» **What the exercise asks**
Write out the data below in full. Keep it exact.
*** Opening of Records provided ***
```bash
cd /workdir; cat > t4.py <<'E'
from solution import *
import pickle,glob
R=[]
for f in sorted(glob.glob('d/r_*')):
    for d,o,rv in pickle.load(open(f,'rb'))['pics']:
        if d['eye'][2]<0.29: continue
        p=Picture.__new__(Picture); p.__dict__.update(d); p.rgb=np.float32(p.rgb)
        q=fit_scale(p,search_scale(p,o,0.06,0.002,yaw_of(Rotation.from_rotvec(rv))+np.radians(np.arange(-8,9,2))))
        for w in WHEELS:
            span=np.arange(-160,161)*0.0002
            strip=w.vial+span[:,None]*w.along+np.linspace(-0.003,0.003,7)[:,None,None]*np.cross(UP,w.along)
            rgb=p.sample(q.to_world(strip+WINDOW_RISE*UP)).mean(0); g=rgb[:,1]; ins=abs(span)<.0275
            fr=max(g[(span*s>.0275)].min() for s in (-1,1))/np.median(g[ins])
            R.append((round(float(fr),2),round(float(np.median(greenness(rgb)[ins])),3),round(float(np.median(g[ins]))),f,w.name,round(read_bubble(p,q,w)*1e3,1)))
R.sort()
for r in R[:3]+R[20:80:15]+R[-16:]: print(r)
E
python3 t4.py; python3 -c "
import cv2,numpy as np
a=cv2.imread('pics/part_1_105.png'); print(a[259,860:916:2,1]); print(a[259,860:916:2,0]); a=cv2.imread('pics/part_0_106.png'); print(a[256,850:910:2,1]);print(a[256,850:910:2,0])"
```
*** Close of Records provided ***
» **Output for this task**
```bash
cd /workdir; cat > t4.py <<'E'
from solution import *
import pickle,glob
R=[]
for f in sorted(glob.glob('d/r_*')):
    for d,o,rv in pickle.load(open(f,'rb'))['pics']:
        if d['eye'][2]<0.29: continue
        p=Picture.__new__(Picture); p.__dict__.update(d); p.rgb=np.float32(p.rgb)
        q=fit_scale(p,search_scale(p,o,0.06,0.002,yaw_of(Rotation.from_rotvec(rv))+np.radians(np.arange(-8,9,2))))
        for w in WHEELS:
            span=np.arange(-160,161)*0.0002
            strip=w.vial+span[:,None]*w.along+np.linspace(-0.003,0.003,7)[:,None,None]*np.cross(UP,w.along)
            rgb=p.sample(q.to_world(strip+WINDOW_RISE*UP)).mean(0); g=rgb[:,1]; ins=abs(span)<.0275
            fr=max(g[(span*s>.0275)].min() for s in (-1,1))/np.median(g[ins])
            R.append((round(float(fr),2),round(float(np.median(greenness(rgb)[ins])),3),round(float(np.median(g[ins]))),f,w.name,round(read_bubble(p,q,w)*1e3,1)))
R.sort()
for r in R[:3]+R[20:80:15]+R[-16:]: print(r)
E
python3 t4.py; python3 -c "
import cv2,numpy as np
a=cv2.imread('pics/part_1_105.png'); print(a[259,860:916:2,1]); print(a[259,860:916:2,0]); a=cv2.imread('pics/part_0_106.png'); print(a[256,850:910:2,1]);print(a[256,850:910:2,0])"
```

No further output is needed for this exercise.